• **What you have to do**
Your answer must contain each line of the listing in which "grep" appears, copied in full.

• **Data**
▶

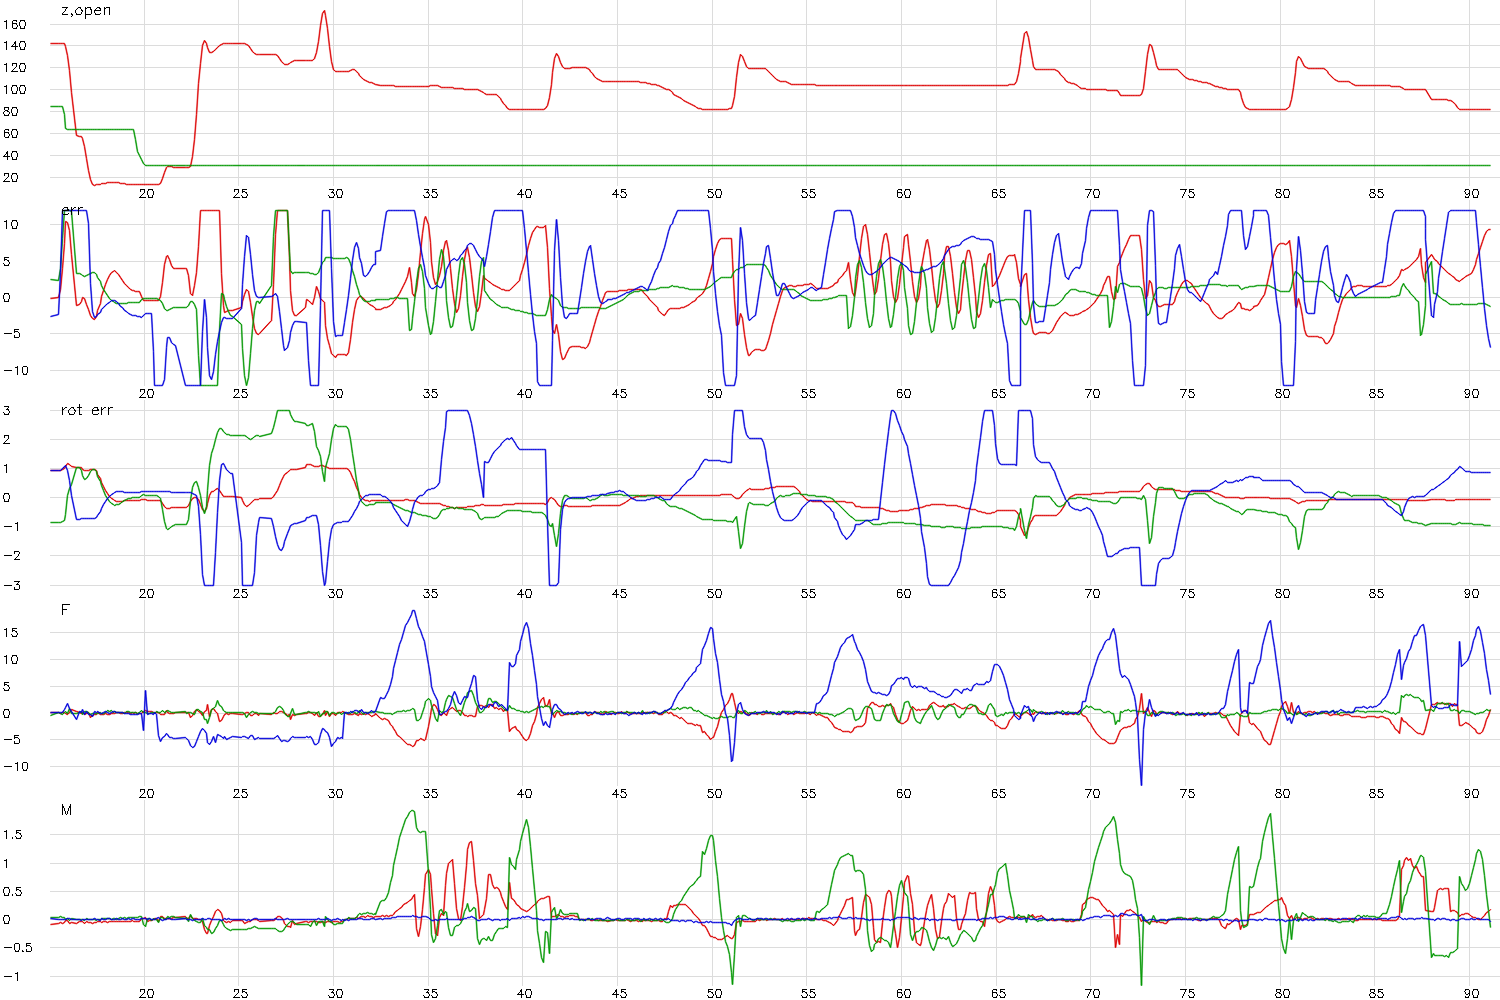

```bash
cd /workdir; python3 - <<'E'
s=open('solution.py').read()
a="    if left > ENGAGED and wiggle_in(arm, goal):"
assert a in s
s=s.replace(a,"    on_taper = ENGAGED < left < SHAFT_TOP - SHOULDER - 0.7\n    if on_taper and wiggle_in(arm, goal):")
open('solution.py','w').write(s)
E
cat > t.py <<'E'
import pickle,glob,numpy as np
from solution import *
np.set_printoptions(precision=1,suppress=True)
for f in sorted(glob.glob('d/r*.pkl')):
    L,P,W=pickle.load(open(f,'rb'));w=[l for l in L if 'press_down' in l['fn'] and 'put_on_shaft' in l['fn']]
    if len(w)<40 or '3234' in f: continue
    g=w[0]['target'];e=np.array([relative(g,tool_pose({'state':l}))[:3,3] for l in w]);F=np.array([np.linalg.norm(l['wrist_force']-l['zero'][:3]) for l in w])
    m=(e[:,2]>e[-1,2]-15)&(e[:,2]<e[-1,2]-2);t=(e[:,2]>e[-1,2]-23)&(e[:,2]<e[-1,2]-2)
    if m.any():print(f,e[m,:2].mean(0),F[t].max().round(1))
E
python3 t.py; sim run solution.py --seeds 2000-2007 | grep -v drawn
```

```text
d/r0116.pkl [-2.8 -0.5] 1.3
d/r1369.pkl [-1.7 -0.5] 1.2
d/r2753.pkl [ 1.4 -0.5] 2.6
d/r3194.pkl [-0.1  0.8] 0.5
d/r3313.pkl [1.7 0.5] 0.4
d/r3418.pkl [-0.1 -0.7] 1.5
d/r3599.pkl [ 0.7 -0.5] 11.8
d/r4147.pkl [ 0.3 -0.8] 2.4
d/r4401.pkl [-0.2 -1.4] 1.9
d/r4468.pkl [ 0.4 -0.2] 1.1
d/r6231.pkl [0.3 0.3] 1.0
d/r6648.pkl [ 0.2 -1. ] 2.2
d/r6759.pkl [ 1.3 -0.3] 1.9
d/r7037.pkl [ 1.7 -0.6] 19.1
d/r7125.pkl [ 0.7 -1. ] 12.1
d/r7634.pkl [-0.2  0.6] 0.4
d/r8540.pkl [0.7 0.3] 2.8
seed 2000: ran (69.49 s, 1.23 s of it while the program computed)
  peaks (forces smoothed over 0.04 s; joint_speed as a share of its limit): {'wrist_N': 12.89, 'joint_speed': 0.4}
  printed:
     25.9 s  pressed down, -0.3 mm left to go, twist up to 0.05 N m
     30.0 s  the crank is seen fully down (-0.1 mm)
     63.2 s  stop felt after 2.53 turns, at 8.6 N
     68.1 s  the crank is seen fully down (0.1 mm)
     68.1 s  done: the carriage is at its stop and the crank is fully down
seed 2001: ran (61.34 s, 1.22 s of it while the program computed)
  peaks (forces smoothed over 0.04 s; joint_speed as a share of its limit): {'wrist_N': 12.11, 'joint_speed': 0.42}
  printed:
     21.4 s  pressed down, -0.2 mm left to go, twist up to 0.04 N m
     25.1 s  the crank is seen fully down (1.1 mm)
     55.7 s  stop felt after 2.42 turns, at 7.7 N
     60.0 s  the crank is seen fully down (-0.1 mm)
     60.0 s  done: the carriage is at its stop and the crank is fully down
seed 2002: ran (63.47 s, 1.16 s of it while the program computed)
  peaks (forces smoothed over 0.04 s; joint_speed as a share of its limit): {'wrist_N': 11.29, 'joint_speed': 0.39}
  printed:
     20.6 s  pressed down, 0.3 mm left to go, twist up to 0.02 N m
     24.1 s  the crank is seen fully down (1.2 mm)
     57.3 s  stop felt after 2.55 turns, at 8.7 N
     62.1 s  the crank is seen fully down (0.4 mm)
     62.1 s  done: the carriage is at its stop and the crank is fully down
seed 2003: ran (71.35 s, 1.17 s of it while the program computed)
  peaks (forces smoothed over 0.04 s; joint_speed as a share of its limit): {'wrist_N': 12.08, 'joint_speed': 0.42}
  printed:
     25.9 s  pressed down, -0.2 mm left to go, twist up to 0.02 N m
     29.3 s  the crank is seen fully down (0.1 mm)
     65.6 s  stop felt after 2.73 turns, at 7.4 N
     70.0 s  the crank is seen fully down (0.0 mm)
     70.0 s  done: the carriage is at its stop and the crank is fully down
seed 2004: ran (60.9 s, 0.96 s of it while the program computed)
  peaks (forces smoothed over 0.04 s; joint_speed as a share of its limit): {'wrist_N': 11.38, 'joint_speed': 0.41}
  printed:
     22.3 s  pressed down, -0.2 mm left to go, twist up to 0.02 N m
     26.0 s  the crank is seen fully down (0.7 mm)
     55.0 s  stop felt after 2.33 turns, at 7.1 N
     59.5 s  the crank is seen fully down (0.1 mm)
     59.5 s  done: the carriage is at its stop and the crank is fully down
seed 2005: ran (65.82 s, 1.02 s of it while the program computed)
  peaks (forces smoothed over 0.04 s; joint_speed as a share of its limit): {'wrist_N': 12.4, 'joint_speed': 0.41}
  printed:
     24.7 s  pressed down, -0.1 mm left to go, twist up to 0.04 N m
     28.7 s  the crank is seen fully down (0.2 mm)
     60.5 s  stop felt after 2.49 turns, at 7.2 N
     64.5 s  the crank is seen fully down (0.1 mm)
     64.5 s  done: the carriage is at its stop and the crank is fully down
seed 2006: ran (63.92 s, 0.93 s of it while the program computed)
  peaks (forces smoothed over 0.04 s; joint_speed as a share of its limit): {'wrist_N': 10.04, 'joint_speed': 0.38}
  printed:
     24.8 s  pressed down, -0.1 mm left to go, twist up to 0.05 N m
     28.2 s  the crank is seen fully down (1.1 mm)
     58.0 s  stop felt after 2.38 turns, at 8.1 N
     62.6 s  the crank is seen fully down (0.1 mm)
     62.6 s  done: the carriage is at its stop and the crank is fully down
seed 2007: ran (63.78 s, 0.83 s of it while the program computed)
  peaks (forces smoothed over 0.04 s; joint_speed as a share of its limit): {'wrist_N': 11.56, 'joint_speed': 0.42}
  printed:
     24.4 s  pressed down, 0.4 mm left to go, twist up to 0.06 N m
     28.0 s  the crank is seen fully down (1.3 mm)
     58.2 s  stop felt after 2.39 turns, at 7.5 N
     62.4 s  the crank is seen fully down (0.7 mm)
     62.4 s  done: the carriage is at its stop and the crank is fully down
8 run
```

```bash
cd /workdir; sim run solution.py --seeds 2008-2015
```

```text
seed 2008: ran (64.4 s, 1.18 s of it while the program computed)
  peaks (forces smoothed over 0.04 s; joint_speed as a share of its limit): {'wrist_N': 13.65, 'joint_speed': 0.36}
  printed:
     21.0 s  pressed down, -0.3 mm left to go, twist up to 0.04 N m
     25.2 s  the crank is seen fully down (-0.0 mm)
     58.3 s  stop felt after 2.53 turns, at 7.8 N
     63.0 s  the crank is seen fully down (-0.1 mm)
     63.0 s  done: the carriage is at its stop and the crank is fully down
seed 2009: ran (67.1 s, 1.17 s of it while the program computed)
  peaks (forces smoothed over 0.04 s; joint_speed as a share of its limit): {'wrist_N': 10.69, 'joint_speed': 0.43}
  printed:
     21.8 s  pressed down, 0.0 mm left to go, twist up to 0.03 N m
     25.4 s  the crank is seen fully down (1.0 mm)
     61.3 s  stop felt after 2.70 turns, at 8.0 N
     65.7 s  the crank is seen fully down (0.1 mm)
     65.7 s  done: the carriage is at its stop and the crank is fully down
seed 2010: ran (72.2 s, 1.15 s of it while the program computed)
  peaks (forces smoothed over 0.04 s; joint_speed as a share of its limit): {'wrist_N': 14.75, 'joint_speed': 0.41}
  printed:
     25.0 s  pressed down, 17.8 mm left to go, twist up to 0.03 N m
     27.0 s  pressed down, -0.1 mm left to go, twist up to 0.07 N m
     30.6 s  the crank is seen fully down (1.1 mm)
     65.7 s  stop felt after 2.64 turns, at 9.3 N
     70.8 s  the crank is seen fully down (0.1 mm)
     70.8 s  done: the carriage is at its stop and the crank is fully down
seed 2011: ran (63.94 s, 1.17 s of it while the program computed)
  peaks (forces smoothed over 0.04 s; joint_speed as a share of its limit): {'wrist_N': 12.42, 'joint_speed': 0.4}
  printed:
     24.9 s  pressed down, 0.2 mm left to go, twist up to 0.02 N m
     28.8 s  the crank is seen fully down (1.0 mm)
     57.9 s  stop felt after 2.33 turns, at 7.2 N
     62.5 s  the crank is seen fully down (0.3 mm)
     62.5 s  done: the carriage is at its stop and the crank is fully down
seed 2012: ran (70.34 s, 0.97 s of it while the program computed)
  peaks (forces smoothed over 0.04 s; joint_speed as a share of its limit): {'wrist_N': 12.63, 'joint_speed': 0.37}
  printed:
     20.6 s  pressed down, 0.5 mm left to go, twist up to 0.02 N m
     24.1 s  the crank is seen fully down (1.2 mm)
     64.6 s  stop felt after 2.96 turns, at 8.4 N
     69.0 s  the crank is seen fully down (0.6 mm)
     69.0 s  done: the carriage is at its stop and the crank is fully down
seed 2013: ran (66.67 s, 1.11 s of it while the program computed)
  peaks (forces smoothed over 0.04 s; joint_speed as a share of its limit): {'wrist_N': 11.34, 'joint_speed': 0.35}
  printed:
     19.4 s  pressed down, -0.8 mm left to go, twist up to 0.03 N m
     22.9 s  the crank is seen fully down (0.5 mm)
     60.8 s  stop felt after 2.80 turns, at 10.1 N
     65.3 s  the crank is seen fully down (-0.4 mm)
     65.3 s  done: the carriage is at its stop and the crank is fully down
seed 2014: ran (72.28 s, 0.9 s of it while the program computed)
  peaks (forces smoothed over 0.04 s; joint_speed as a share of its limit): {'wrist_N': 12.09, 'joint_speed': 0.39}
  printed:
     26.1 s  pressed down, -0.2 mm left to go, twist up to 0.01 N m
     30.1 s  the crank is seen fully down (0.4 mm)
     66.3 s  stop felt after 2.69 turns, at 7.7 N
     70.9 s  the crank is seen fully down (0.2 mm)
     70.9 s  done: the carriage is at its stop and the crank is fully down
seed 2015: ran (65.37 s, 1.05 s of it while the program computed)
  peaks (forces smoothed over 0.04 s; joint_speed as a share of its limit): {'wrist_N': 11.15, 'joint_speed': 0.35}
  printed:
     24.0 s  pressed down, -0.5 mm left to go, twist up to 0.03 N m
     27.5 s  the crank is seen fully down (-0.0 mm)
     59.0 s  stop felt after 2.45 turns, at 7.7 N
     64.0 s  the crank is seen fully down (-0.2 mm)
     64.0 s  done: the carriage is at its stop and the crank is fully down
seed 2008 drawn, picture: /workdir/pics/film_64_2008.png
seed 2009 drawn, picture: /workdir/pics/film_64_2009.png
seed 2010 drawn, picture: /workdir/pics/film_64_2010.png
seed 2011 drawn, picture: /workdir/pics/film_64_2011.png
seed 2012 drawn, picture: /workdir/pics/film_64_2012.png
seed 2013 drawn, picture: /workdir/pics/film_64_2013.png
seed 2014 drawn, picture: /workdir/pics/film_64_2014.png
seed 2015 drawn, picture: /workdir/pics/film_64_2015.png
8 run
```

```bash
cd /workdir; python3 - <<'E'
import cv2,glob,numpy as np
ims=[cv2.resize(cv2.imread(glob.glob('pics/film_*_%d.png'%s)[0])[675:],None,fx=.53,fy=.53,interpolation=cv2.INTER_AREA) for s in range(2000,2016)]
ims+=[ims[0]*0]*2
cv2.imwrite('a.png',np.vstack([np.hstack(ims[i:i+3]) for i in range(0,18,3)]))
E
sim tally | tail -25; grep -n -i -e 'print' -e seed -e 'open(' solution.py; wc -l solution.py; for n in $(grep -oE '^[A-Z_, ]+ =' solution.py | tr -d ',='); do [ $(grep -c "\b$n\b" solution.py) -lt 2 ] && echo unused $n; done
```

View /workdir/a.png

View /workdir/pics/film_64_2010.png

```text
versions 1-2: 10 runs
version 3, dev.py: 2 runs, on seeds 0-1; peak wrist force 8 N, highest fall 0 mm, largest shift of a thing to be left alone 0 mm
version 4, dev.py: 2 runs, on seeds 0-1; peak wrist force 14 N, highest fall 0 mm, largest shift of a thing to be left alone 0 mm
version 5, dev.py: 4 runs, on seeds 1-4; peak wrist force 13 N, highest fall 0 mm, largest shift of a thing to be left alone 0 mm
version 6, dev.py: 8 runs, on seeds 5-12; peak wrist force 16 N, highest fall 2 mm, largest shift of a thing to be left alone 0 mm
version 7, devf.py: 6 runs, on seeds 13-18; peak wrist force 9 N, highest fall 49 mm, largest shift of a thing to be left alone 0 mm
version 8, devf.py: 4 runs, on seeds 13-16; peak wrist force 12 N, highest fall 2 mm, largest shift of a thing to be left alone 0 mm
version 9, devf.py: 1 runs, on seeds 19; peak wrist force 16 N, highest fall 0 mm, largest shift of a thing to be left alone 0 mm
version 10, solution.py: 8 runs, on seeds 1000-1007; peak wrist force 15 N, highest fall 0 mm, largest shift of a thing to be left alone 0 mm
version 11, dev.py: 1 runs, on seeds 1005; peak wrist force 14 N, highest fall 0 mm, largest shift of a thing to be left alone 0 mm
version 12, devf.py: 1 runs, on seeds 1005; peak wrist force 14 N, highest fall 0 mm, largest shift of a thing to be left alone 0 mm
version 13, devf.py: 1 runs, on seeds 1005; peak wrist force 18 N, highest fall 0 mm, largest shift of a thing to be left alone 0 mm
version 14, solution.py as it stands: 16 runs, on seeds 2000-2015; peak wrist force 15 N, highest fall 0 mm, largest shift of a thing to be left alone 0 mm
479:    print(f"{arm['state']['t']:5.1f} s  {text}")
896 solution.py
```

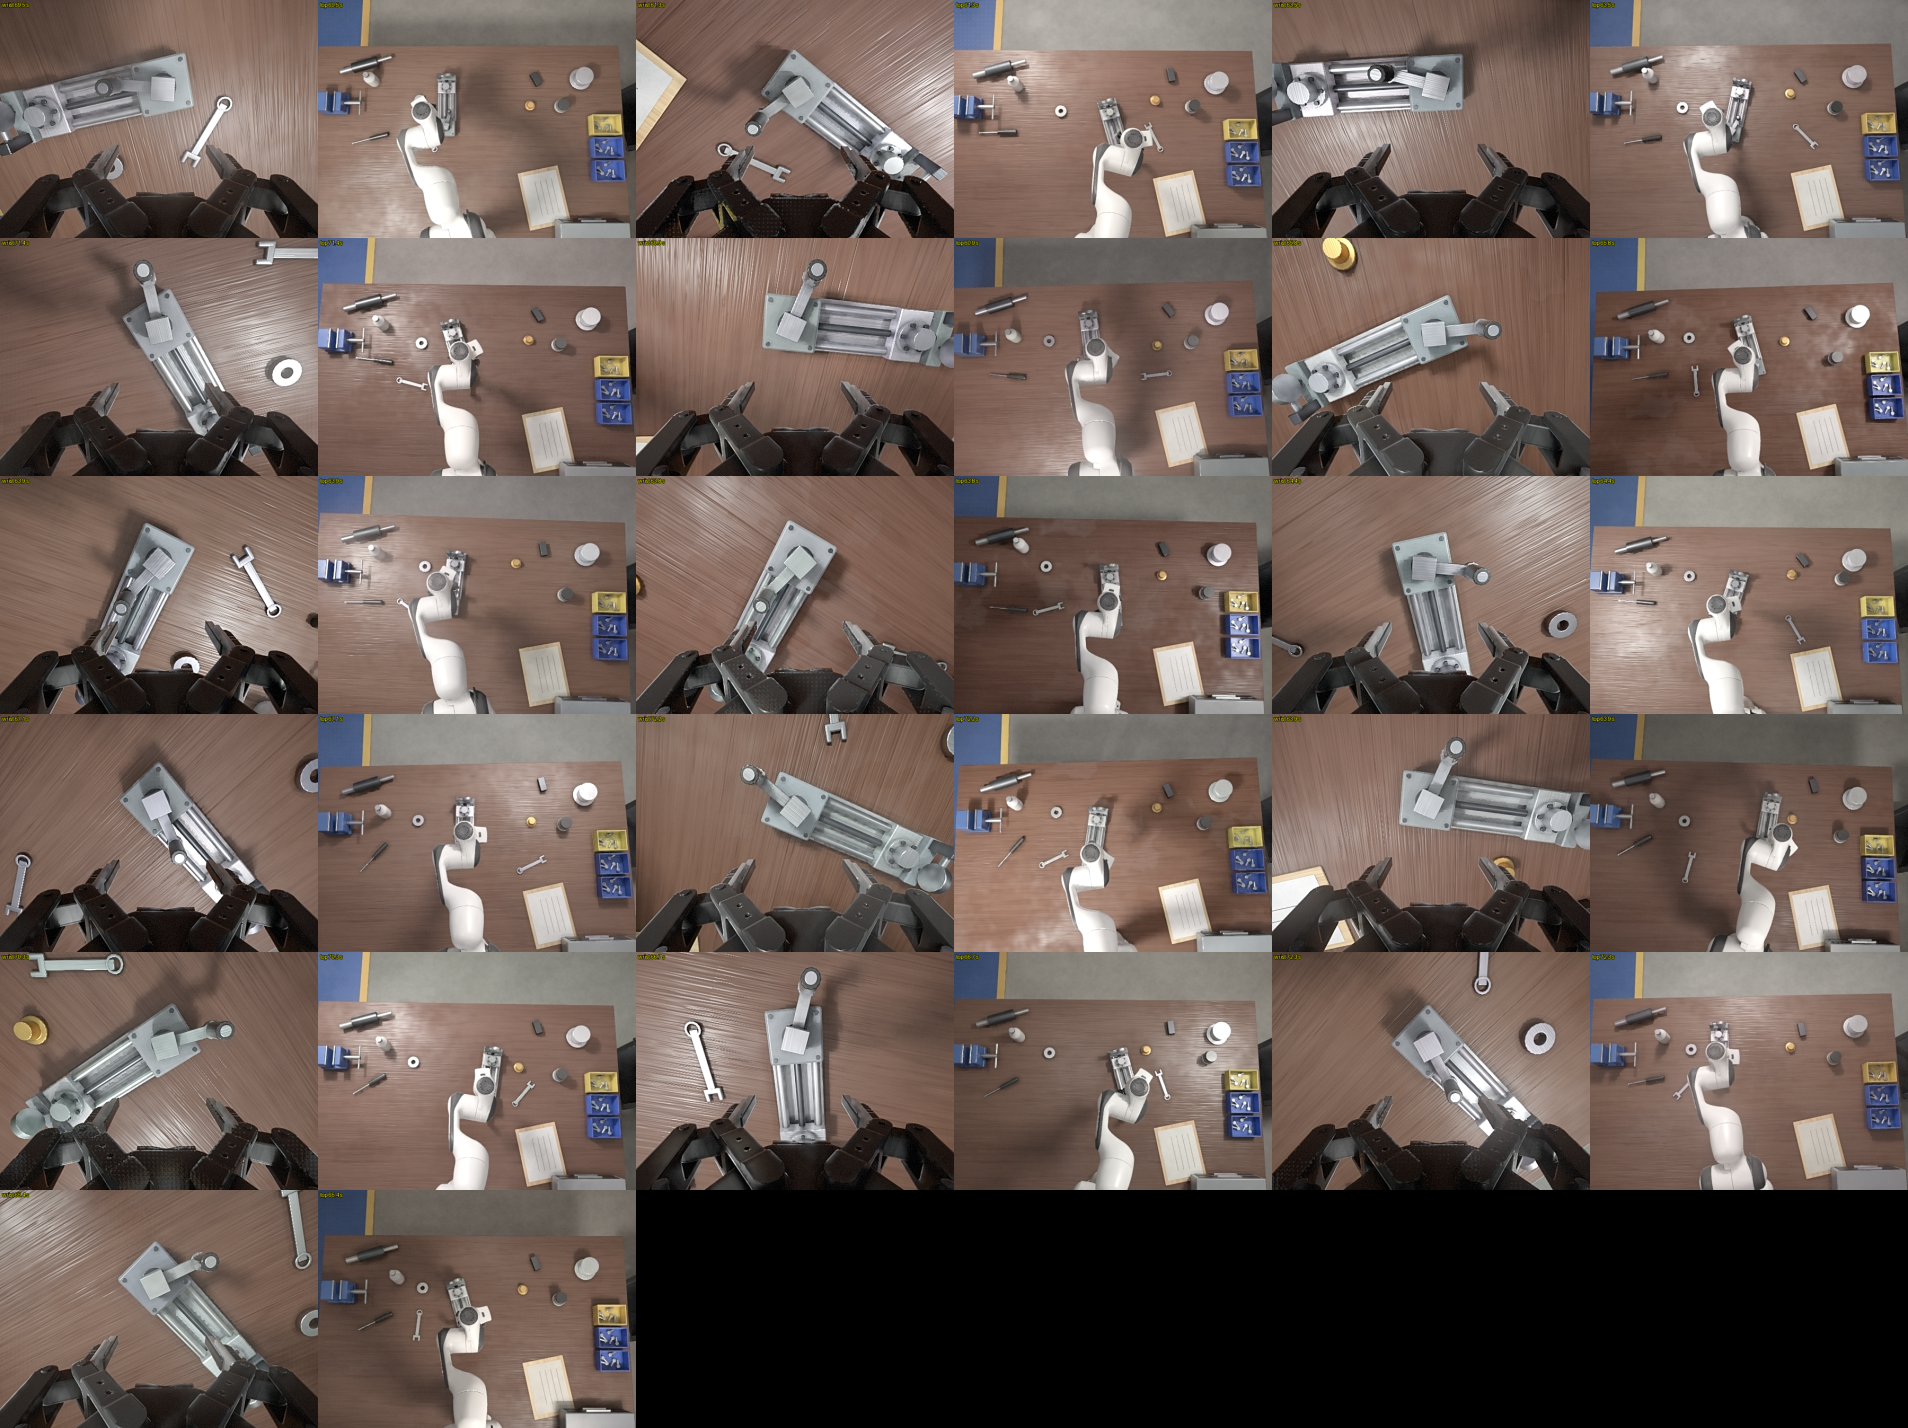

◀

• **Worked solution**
python3 t.py; sim run solution.py --seeds 2000-2007 | grep -v drawn
sim tally | tail -25; grep -n -i -e 'print' -e seed -e 'open(' solution.py; wc -l solution.py; for n in $(grep -oE '^[A-Z_, ]+ =' solution.py | tr -d ',='); do [ $(grep -c "\b$n\b" solution.py) -lt 2 ] && echo unused $n; done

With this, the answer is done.